Stochastic Lagrangian Dynamics of Vorticity in Wall-Bounded Flows: Turbulent Channel-Flow

We exploit an exact stochastic Lagrangian formulation of Navier-Stokes to study vorticity dynamics in a turbulent channel-flow at $Re_\tau=1000.$ ``Stochastic Cauchy invariants'' are conserved on average backward in time along stochastic Lagrangian particle trajectories, even as individual vorticity vectors are advected, stretched and rotated. At close prior times, conservation requires delicate cancellations between vorticity contributions from particles in the interior of the flow and those which strike the wall and remain fixed there. Far back in time, interior vorticity is represented by an average over vorticity that originated entirely at the wall. As in superfluids, cross-stream transport of tangential vorticity generated at the wall is exactly related to drag.
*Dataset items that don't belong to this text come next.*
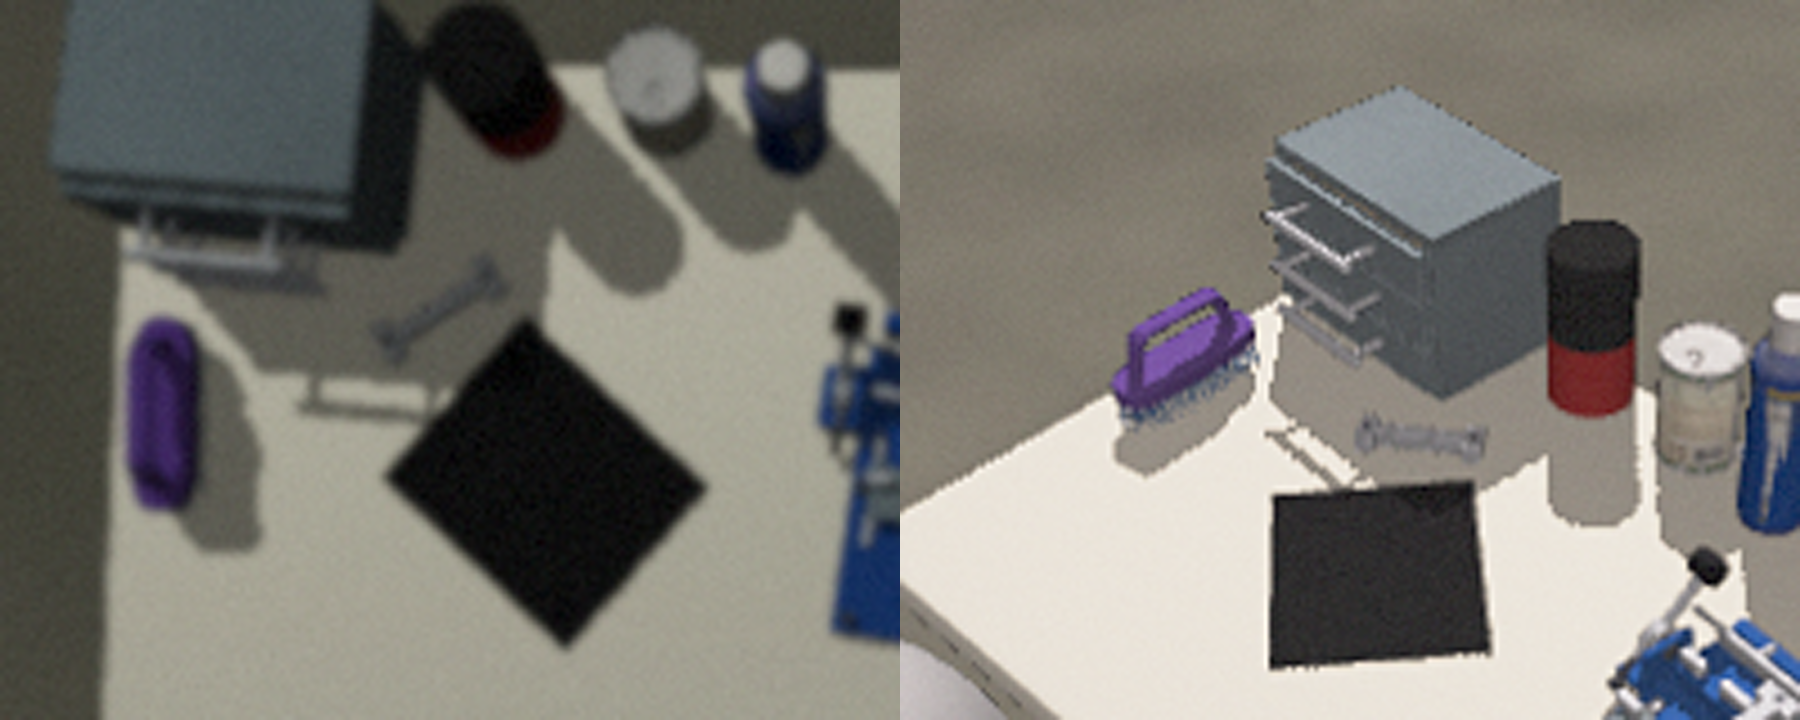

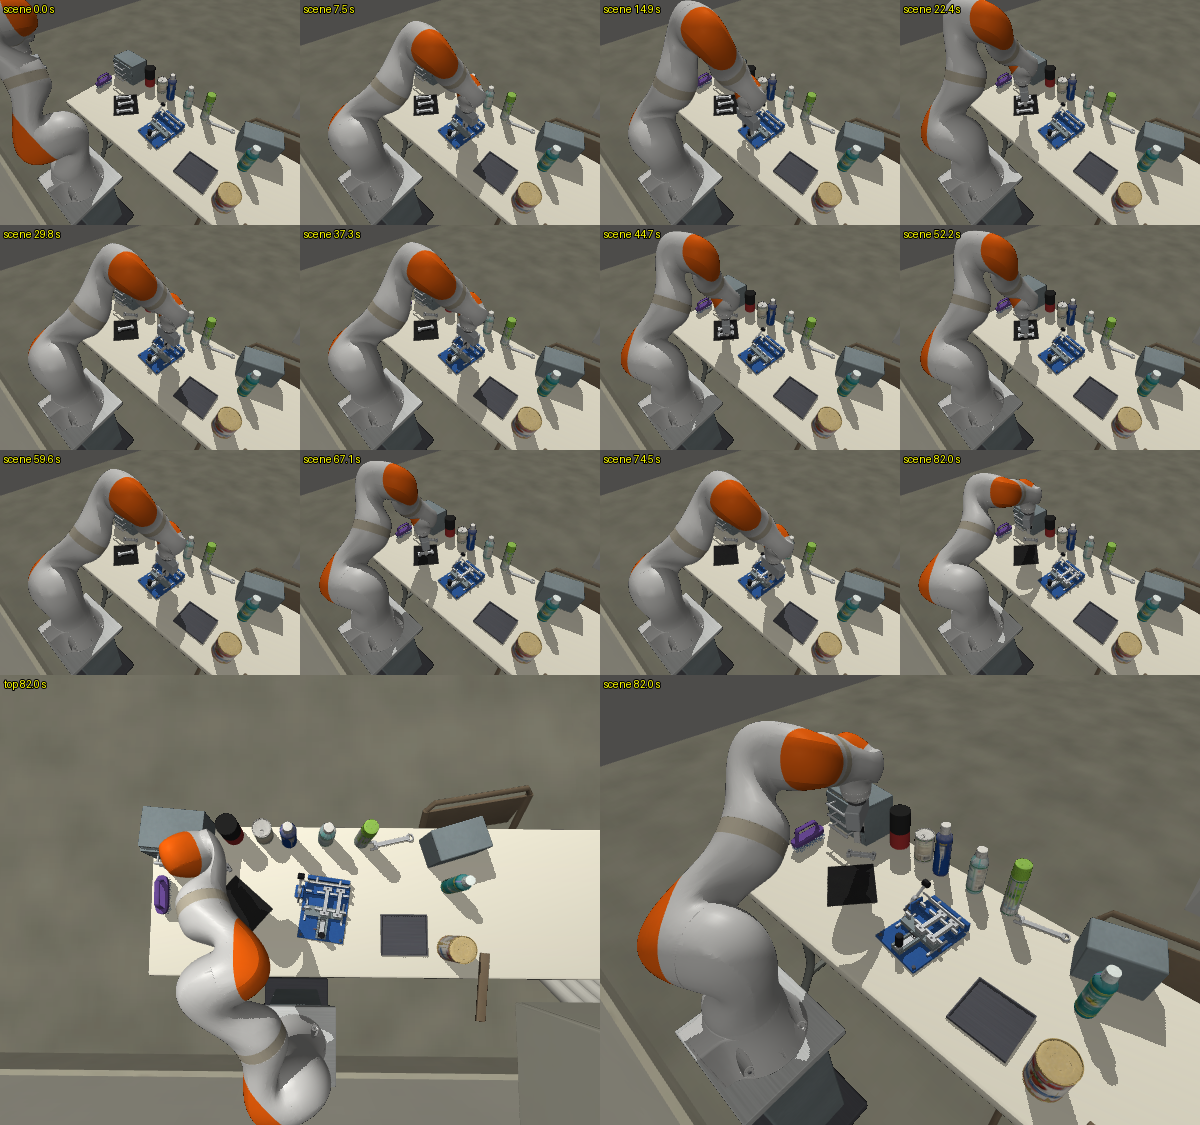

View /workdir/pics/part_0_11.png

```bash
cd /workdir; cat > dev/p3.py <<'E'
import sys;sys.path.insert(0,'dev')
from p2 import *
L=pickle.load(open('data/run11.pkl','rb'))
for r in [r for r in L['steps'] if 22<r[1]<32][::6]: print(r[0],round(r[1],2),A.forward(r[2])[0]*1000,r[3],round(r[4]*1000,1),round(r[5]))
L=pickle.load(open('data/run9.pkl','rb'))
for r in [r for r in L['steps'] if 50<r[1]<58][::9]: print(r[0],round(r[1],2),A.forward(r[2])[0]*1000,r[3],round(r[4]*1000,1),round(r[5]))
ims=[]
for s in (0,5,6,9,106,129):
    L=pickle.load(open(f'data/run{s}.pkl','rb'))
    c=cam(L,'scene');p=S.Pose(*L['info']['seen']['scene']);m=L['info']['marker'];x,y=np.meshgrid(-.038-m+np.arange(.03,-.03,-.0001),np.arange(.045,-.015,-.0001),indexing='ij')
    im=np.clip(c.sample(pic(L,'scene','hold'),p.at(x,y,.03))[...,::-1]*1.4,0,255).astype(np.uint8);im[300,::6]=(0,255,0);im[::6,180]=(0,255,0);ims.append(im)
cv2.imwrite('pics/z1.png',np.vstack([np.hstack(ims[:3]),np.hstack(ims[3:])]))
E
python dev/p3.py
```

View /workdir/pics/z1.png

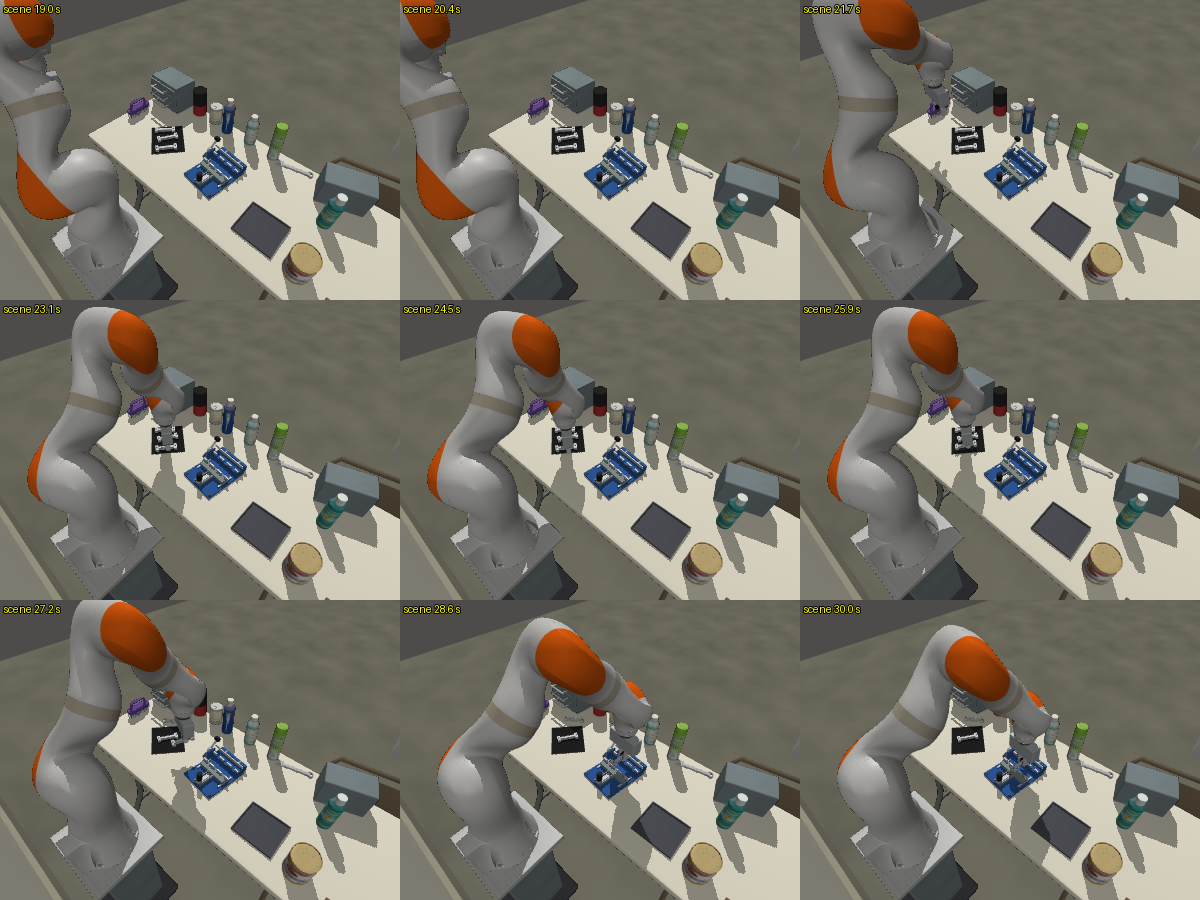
We show that the process of vortex-lifting in the buffer layer is not an abrupt lifting of discrete vortex lines but is instead distributed over 100's of viscous times and 1000's of wall units. Despite simple arrays of ``hairpin'' vortex-lines, the dynamics involves intense competition between nonlinear Lagrangian chaos that exponentially magnifies \& rotates vorticity and strong viscous destruction. We discuss the Lighthill-Morton theory of vorticity generation from this stochastic Lagrangian perspective.